You can agree with your friend, sibling, or spouse about ninety-nine things, but just one area of conflicting views can still cause an argument.

I said this to say that disagreements are normal and part of most relationships.

However, something is very wrong when it becomes perpetual, or one party always disagrees with everything the other does or says.

If your wife disagrees with everything you say, you will most likely feel very frustrated.

But it does not necessarily mean that you have a bad marriage or that your wife is a terrible person.

There are several possible reasons for this, and looking into them can help you find a practicable solution.

“My Wife Disagrees With Everything I Say!” – 10 Reasons For This

1. Foundational differences

"My Wife Disagrees With Everything I Say!

If someone has a conflicting opinion with you eighty percent of the time, there is a high chance that you and that person have very different values and beliefs.

When people’s ideologies about life are not in tandem, they are very likely to disagree about many things.

If you have conflicting values with a friend or just an acquaintance, you can easily manage that, but if the person you have foundational differences with is your partner, then there is a challenge.

Marriage is an intimate union that involves making a lot of decisions together.

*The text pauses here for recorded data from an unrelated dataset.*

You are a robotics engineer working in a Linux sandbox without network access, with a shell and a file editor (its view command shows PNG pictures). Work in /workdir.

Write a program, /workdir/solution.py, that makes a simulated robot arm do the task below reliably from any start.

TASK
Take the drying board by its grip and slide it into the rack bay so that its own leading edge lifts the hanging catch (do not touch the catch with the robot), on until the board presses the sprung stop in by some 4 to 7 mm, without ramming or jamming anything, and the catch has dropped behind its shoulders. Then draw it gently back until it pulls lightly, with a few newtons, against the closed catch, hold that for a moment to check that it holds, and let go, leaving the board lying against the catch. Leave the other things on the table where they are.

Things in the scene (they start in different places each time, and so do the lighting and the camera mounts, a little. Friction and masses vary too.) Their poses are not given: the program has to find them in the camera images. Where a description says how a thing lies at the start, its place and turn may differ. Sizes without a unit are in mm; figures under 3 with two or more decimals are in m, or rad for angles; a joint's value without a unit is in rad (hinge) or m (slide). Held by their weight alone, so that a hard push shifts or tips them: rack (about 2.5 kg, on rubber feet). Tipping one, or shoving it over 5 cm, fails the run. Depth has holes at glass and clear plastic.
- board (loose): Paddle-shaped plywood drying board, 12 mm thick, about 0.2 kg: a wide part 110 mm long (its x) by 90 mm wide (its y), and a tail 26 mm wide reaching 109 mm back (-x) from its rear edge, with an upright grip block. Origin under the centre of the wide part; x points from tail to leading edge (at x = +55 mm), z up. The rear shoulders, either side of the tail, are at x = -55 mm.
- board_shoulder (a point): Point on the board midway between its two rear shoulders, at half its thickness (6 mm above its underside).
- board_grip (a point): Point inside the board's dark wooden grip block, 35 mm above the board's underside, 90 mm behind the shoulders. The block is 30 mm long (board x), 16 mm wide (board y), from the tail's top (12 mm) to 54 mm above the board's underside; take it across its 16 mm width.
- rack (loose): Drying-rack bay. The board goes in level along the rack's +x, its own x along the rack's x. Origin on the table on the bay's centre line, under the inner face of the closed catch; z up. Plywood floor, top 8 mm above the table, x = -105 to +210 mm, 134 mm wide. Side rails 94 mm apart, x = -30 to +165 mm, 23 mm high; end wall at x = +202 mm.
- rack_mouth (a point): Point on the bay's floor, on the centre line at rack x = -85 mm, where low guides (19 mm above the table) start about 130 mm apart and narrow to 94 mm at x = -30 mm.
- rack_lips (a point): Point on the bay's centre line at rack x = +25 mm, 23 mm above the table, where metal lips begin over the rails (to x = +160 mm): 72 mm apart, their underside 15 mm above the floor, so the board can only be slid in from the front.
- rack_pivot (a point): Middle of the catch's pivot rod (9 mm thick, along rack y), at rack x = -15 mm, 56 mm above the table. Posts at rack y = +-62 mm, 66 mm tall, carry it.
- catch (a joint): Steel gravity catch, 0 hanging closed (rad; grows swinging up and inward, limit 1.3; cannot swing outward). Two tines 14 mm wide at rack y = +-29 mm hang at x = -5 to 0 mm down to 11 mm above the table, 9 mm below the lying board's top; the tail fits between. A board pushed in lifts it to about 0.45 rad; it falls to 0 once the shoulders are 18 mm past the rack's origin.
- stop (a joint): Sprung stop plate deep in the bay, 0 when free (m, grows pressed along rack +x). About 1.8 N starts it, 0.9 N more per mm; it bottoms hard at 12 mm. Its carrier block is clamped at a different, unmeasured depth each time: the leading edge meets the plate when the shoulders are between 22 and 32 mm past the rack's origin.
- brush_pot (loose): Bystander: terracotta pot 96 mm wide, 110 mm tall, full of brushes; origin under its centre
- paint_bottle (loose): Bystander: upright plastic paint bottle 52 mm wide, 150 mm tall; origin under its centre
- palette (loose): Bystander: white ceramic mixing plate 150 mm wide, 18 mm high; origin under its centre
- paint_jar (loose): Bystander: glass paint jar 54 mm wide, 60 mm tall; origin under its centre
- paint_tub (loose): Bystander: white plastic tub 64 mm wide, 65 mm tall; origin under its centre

From decisions as little as what brand of pasta to buy to major decisions like what country to live in, all of these will require lots of communication and agreement.

This is why having foundational mindset differences as a couple can be detrimental to the health and progress of your marriage.

If your wife constantly disagrees with what you say, you both have different mindsets about life, which is not so great.

Differences in opinion or values can hamper the growth of your marriage.

2. Unresolved conflicts

Your wife disagreeing with everything you say may just be her way of expressing bottled-up feelings and emotions.

Unresolved conflicts between you can easily build up to hidden resentments and unpleasant feelings.

And this can make her antagonize you.

She may be feeling unhappy about the state of your marriage or something unpleasant you did to her.

And this can make her feel aversive towards you and the decisions that you want to make.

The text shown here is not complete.